Owners of high value kiwifruit orchards will be the biggest rates losers in the coming year, forking out an extra $10,000.
While the average annual rate rise in the Opotiki district is forecast to be 4.25 percent – down from the 5.06 percent originally signalled – the actual increase varies significantly depending on location and property type.
The big winners are the owners of coastal properties at Te Kaha who can expect an average decrease of 13 percent and rural residential property owners whose rates will drop 8 percent.
Kiwifruit orchardists with properties valued at more than $9.3 million are the biggest losers with their rates due to rise 55 percent, increasing from $20,000 a year to $31,000.
Most properties in Opotiki increased significantly at the last triennial valuation with residential properties increasing by an average of 34 percent, commercial by 32 percent and rural properties such as dairy, pastoral and horticultural by 16, 18 and 70 percent respectively.
Opotiki ranked third in the North Island for year-on-year growth and had the highest growth of 11 percent in the last quarter of 2019.
The properties most affected by the combined increase in rateable value and the council’s proposed rate increase are kiwifruit orchards, rural non-residential properties and higher value town properties.
While many Opotiki residential property owners can expect an average increase of 4.33 percent, equating to $92 a year, the rates on properties at Hukutaia/Woodlands will increase by 10.33 percent or $260 per year.

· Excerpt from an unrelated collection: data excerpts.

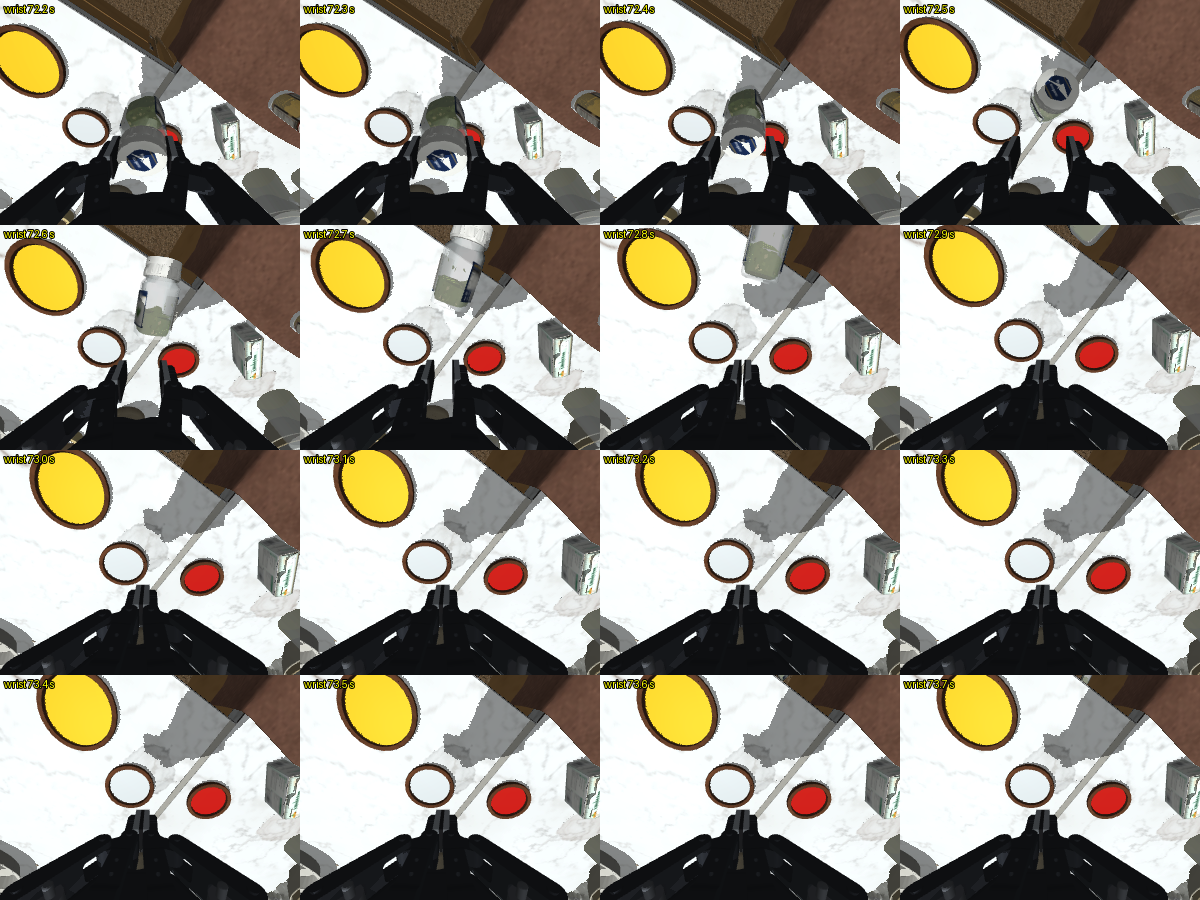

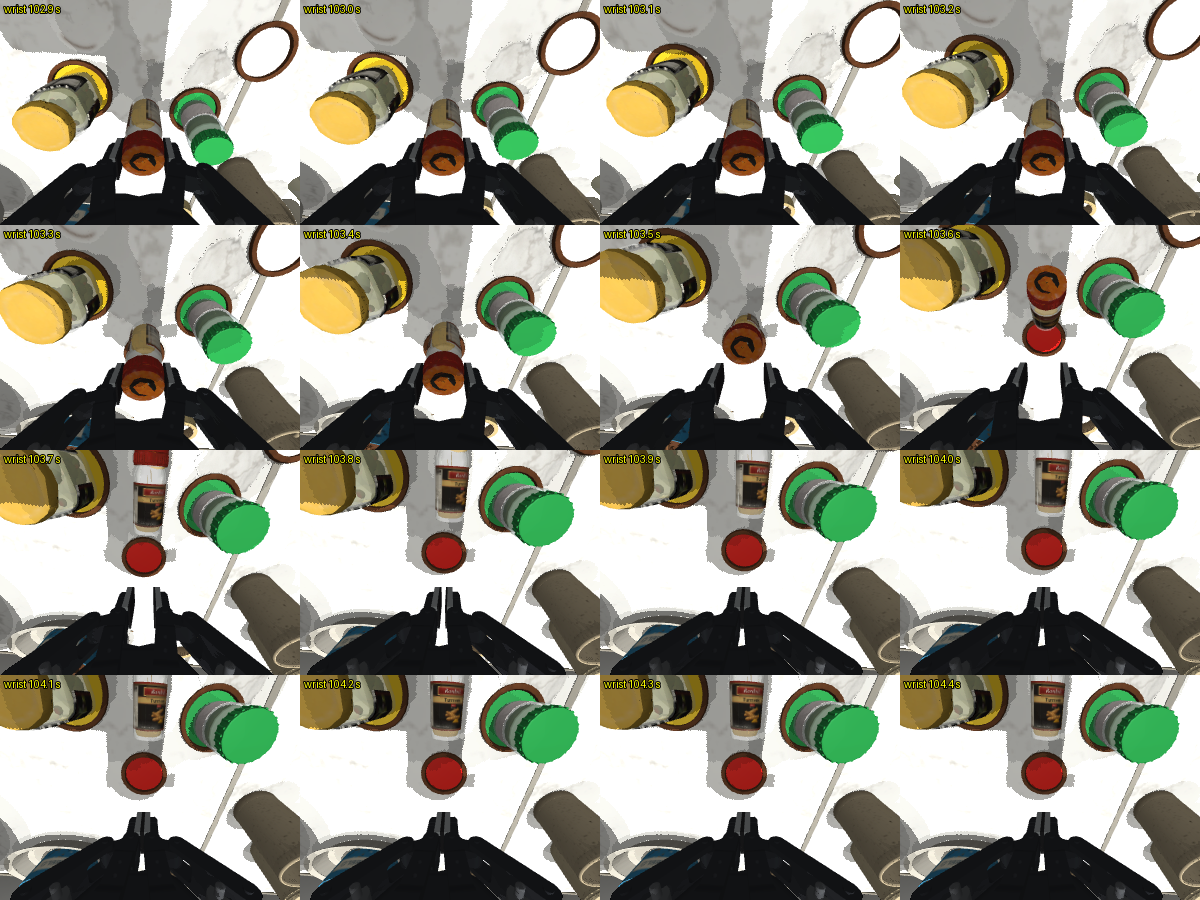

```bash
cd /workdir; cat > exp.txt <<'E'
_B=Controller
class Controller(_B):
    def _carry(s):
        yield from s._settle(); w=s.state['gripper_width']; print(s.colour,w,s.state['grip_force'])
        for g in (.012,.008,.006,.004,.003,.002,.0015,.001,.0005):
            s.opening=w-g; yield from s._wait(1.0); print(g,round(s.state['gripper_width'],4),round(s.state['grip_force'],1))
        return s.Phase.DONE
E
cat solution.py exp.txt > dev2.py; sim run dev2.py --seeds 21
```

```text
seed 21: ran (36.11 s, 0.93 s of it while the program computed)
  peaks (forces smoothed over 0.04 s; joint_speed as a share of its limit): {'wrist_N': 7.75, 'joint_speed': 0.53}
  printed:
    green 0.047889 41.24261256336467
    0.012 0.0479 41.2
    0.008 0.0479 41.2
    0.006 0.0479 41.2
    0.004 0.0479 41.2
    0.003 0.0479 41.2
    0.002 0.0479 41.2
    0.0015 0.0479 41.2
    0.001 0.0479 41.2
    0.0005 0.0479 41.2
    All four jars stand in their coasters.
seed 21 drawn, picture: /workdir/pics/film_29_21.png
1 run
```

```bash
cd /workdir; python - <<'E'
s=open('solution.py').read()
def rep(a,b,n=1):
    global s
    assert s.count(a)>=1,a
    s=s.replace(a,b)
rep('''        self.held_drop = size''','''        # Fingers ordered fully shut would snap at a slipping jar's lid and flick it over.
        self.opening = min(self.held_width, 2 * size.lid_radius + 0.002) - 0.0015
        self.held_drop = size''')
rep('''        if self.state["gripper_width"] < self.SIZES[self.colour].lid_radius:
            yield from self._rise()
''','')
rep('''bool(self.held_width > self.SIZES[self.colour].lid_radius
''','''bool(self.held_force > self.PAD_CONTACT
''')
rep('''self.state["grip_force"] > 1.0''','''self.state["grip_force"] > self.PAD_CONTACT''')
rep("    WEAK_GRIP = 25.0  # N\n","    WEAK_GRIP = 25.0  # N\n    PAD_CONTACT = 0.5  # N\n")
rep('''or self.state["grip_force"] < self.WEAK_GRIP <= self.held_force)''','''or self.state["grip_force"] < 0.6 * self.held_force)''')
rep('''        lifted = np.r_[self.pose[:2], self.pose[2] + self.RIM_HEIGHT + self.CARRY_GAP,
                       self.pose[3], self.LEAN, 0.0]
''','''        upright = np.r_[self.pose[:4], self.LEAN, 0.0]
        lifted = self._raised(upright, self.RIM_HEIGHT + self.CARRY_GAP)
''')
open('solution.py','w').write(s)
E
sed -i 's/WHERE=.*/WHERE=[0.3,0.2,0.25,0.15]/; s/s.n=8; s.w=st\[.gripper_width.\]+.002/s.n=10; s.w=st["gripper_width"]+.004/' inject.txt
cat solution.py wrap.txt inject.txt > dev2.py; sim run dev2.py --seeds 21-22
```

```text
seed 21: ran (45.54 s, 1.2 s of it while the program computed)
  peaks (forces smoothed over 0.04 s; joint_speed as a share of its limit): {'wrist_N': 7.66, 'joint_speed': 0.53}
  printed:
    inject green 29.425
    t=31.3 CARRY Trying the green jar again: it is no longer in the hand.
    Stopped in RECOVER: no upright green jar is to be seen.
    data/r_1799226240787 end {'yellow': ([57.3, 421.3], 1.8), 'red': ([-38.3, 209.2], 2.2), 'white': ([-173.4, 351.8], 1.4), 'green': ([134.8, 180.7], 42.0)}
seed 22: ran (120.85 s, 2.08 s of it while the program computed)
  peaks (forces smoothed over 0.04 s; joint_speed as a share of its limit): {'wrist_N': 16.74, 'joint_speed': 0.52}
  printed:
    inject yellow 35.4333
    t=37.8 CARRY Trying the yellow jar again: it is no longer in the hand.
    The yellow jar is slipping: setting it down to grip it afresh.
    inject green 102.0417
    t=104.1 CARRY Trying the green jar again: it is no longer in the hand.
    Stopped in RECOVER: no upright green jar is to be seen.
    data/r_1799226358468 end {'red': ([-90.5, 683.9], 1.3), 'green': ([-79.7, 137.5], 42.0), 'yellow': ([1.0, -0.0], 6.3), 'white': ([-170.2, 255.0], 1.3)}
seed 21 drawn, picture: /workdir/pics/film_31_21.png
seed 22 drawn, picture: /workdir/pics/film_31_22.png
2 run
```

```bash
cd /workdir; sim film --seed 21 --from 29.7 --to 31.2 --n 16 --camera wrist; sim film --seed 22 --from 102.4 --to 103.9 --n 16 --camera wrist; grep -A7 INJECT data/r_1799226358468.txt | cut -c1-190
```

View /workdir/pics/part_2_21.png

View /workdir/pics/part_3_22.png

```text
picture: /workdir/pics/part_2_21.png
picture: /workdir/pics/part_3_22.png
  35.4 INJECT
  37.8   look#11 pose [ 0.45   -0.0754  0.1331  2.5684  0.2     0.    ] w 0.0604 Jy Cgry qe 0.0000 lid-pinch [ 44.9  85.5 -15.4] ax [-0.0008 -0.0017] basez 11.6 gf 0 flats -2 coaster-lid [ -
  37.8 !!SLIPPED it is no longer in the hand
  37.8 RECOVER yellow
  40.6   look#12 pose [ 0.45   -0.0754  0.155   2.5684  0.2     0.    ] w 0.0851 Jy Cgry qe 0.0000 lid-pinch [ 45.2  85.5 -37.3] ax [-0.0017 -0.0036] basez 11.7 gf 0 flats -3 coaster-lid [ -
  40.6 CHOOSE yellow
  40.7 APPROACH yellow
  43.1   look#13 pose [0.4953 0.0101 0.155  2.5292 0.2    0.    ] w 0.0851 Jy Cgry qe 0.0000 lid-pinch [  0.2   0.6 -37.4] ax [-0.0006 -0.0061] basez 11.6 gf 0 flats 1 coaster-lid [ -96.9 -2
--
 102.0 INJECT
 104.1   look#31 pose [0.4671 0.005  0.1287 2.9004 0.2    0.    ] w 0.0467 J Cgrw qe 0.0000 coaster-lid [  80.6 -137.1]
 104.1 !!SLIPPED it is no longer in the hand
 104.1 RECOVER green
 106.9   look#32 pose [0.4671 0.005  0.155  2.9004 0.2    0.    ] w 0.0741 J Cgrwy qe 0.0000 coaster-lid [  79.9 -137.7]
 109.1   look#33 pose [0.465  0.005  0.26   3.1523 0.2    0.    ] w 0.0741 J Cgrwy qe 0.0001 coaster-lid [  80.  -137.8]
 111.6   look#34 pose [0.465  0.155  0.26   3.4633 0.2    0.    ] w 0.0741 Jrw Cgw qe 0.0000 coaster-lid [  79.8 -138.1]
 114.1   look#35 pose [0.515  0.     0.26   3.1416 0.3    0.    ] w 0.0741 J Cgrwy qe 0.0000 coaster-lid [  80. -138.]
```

At Ohiwa, coastal property owners will see their rates go up on average 6 percent.
Rates on kiwifruit properties will increase from 46 to 55 percent or between $7100 and $10,000 a year.

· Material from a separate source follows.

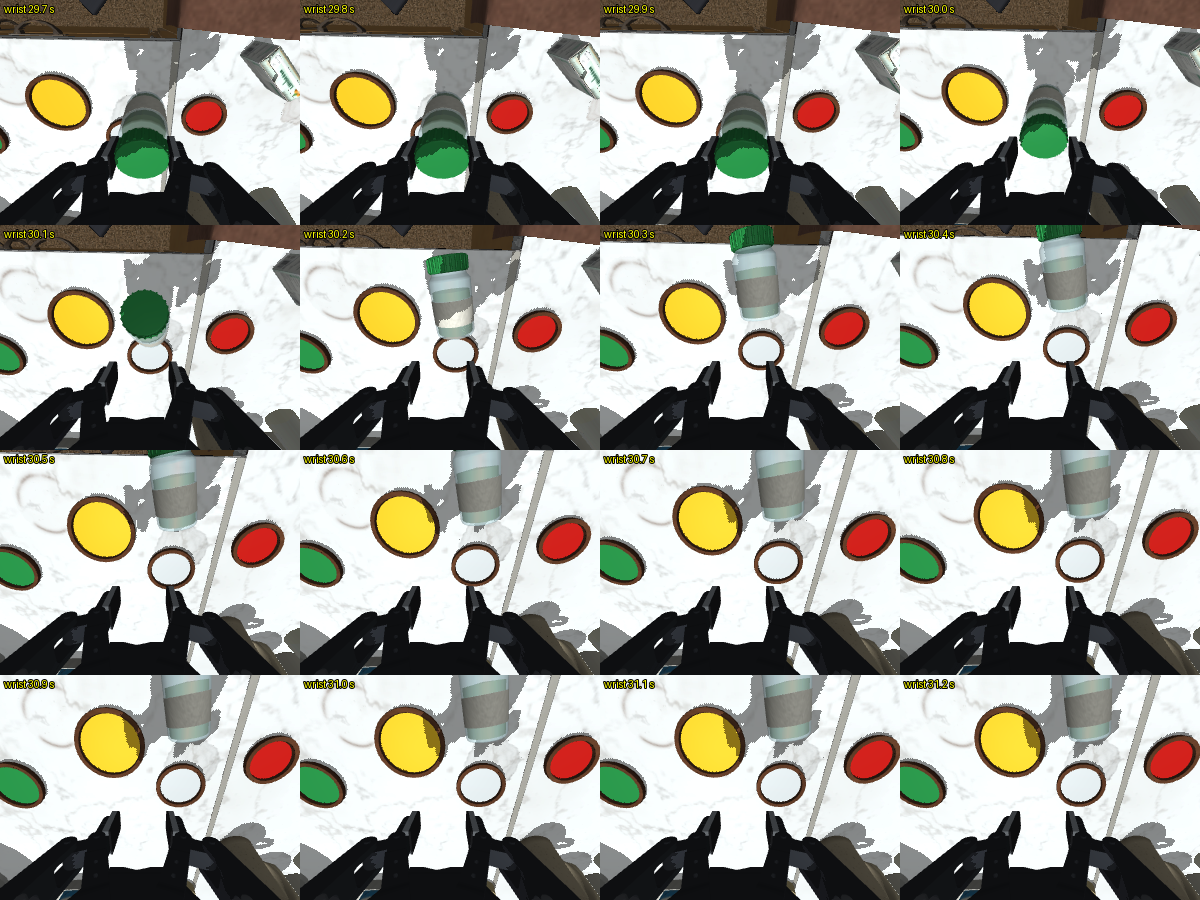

The council only received five submissions on its 2020-21 annual plan in which it signalled the average rate rise of 4.25 percent, down from the anticipated 5.06 percent thanks to a reduction of the uniform annual general charge.
Finance and corporate group services manager Bevan Gray told Monday’s risk and assurance committee that there had been very little feedback on the plan and nothing related to any financial hardship the community might be facing.
“If we are not receiving feedback, does that mean it is generally accepted?” he questioned.
Independent chairwoman Arihia Tuoro queried whether this level of engagement was typical of the Opotiki community or whether it reflected the stress of the Covid-19 lockdown.
Chief executive Aileen Lawrie said when she began at the council a decade ago, it received 100 submissions in one day on its long-term plan.
But since the law change requiring councils to consult on their long term plans every three years, there had been fewer and fewer submissions.
“It follows the general trend, which is unrelated to Covid-19,” she said.
Ms Lawrie said 10 years ago there would be a massive document produced once a year and everyone would save up their comments for that.
Nowadays there was much more “in the moment” consultation, online or at the council’s pop up shops.
Mr Gray said typically the council would only receive a lot of feedback if it was considering something outside the norm.
To save time and money, the council is not undertaking a special consultative procedure before adopting the annual plan, but Mr Gray said community feedback was still important.
“We would welcome any further feedback the community would like to provide between now and the adoption of the plan on June 30,” he said.
The final instalment of 2019-20 rates are due on Friday and he said this could provide some insight into whether the community was experiencing financial hardship because of Covid-19.
A significant shift in non-payment would indicate an affordability issue.
Mr Gray said the council had asked for people who were struggling to get in touch, but it had not received any calls to date.